Tumor Cell-Derived Extracellular
Vesicle-Coated Nanocarriers:
An Efficient Theranostic Platform for the Cancer-Specific Delivery
of Anti-miR-21 and Imaging Agents
Version 2 2018-10-31, 12:19Version 2 2018-10-31, 12:19
Version 1 2018-10-22, 17:19Version 1 2018-10-22, 17:19
journal contribution
posted on 2018-10-16, 00:00authored byRajendran JC Bose, Sukumar Uday Kumar, Yitian Zeng, Rayhaneh Afjei, Elise Robinson, Kenneth Lau, Abel Bermudez, Frezghi Habte, Sharon J. Pitteri, Robert Sinclair, Juergen K Willmann, Tarik F. Massoud, Sanjiv S. Gambhir, Ramasamy Paulmurugan
MicroRNAs are critical
regulators of cancer initiation, progression,
and dissemination.

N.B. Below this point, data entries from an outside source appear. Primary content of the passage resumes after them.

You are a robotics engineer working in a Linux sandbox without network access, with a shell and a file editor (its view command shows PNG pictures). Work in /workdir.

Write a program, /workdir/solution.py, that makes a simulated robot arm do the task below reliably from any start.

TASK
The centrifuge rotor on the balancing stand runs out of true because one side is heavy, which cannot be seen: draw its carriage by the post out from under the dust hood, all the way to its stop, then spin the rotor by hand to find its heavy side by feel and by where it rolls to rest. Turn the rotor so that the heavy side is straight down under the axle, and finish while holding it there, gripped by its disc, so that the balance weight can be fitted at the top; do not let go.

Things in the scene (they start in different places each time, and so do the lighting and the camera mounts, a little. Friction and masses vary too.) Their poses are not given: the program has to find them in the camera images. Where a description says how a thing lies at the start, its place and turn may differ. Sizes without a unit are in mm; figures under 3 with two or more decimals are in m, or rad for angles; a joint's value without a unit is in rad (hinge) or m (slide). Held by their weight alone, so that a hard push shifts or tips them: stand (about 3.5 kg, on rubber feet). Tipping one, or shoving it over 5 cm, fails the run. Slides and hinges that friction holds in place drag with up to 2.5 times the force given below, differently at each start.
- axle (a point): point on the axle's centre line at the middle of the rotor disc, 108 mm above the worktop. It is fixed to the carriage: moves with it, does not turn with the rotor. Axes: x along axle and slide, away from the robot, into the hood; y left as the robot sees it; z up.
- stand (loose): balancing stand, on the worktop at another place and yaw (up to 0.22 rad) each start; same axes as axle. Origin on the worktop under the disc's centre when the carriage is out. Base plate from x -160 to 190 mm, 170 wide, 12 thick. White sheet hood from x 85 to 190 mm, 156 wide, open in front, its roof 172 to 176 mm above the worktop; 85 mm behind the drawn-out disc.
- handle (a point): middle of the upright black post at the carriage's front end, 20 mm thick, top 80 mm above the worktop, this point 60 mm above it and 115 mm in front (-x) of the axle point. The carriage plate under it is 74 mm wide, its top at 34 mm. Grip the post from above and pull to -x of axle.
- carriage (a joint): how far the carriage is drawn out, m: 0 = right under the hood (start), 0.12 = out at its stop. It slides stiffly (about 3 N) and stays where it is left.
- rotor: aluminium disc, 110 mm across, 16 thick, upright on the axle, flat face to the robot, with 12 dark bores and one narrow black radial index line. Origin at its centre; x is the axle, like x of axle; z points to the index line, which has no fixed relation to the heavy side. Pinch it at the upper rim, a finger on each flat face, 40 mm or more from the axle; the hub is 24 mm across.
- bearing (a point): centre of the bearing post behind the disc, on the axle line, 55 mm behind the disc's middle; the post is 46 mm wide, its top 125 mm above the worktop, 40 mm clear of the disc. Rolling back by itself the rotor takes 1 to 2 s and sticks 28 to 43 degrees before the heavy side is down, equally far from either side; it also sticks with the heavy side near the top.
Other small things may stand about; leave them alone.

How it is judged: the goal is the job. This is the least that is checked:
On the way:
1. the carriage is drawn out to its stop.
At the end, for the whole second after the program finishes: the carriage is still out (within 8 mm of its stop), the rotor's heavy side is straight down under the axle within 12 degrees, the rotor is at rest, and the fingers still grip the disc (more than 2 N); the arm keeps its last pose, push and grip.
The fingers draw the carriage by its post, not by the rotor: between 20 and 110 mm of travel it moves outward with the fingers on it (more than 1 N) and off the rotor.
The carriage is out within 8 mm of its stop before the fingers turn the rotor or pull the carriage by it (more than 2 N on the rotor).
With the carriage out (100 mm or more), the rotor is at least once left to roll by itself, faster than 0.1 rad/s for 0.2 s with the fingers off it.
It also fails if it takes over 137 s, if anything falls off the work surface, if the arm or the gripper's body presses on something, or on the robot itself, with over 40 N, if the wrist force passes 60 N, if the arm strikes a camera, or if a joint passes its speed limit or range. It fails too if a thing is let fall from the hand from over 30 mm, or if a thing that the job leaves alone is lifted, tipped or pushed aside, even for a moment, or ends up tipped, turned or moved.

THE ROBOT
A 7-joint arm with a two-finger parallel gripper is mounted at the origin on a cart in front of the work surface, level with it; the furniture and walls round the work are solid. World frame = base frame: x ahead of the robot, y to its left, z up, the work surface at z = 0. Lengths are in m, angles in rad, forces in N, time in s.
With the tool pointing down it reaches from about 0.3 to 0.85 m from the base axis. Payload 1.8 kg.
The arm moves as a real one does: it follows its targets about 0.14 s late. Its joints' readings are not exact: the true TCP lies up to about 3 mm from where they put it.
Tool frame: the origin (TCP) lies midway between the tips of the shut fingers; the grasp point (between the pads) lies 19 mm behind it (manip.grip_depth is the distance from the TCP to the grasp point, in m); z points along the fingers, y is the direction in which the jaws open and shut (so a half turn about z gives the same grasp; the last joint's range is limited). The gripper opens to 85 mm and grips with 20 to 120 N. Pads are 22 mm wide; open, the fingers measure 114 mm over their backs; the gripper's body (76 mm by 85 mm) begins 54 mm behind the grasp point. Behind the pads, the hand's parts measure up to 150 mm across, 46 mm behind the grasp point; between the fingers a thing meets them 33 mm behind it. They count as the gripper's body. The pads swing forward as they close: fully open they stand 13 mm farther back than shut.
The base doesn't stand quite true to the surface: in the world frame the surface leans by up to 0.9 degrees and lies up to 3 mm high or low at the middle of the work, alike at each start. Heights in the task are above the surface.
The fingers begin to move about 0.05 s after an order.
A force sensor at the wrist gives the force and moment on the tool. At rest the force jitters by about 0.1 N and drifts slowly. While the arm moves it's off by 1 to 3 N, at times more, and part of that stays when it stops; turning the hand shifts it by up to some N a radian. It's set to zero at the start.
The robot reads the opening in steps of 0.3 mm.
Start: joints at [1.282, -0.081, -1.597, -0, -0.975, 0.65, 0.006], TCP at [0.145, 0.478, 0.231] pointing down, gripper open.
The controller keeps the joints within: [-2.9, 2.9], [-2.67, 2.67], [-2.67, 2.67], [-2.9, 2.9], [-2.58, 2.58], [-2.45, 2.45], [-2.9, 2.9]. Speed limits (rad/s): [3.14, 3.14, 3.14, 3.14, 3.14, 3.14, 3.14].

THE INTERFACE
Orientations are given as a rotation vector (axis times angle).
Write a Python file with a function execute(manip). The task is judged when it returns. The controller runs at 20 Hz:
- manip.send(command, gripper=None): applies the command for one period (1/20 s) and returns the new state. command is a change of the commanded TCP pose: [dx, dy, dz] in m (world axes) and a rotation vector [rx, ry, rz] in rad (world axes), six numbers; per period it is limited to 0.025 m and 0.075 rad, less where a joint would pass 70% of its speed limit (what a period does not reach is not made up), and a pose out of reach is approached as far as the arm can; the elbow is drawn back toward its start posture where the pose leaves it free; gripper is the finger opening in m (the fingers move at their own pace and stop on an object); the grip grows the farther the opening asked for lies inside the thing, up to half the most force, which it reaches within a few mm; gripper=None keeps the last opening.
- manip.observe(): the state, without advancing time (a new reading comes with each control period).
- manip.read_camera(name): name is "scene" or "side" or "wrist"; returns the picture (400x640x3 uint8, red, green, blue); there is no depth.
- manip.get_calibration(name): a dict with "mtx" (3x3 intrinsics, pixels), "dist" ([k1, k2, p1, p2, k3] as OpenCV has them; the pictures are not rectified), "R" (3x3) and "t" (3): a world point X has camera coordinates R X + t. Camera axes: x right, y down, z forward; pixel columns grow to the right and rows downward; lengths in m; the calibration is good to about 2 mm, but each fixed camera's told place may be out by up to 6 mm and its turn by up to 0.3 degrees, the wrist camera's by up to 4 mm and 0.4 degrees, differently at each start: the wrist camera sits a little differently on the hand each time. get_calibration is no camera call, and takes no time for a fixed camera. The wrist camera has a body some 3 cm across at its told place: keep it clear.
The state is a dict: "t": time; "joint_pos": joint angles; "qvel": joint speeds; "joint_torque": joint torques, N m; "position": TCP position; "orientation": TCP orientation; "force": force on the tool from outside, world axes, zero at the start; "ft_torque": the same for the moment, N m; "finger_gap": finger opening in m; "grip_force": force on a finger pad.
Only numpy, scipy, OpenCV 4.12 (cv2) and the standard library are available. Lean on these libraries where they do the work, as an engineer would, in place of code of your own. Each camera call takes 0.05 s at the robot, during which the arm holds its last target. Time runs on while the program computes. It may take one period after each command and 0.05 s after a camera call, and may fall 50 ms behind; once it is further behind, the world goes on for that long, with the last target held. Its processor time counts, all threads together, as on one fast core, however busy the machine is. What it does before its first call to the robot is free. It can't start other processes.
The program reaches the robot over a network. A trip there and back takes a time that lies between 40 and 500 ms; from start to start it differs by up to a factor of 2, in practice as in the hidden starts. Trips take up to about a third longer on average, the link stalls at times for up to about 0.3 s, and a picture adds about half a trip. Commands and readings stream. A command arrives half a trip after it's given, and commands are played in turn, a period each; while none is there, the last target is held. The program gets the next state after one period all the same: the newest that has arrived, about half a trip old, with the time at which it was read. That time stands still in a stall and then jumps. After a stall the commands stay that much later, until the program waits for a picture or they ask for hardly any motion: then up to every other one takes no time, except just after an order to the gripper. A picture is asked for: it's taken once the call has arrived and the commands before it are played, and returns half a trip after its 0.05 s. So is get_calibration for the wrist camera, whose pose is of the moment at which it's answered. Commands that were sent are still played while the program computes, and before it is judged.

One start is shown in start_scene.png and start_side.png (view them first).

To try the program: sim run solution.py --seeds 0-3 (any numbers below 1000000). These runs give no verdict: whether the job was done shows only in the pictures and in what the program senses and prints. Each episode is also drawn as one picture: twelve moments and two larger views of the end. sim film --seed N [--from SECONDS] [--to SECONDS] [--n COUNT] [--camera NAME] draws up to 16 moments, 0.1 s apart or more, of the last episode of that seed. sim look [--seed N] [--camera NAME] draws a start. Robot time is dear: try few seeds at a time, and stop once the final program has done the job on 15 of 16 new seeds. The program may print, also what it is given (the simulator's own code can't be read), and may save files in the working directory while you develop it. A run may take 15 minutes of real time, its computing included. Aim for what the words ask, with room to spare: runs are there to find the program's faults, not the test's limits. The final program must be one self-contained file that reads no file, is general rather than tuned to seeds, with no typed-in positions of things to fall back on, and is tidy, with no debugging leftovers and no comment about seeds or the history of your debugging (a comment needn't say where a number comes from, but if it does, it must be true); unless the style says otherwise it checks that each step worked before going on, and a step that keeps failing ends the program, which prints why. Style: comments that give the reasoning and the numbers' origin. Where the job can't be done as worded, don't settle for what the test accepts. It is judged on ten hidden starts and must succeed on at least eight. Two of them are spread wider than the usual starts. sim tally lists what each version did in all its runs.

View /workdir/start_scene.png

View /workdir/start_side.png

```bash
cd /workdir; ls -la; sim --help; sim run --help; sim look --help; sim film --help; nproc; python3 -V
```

Extensive evidence suggests that the inhibition
of over-expressed oncogenic miRNA function can be a robust strategy
for anticancer therapy. However, in vivo targeted
delivery of miRNA therapeutics to various types of cancers remains
a major challenge. Inspired by their natural synthesis and cargo delivery
capabilities, researchers have exploited tumor cell-derived extracellular
vesicles (TEVs) for the cancer-targeted delivery of therapeutics and
theranostics. Here, we investigate a TEV-based nanoplatform for multimodal
miRNA delivery and phototherapy treatments as well as the magnetic
resonance imaging of cancer. We demonstrated loading of anti-miR-21
that blocks the function of endogenous oncogenic miR-21 over-expressed
in cancer cells into and subsequent delivery by TEVs derived from
4T1 cells. We also produced Cy5-anti-miR-21-loaded TEVs from two other
cancer cell lines (HepG2 and SKBR3) and confirmed their robust homologous
and heterologous transfection efficiency and intracellular Cy5-anti-miR-21
delivery. Additionally, TEV-mediated anti-miR-21 delivery attenuated
doxorubicin (DOX) resistance in breast cancer cells with a 3-fold
higher cell kill efficiency than in cells treated with DOX alone.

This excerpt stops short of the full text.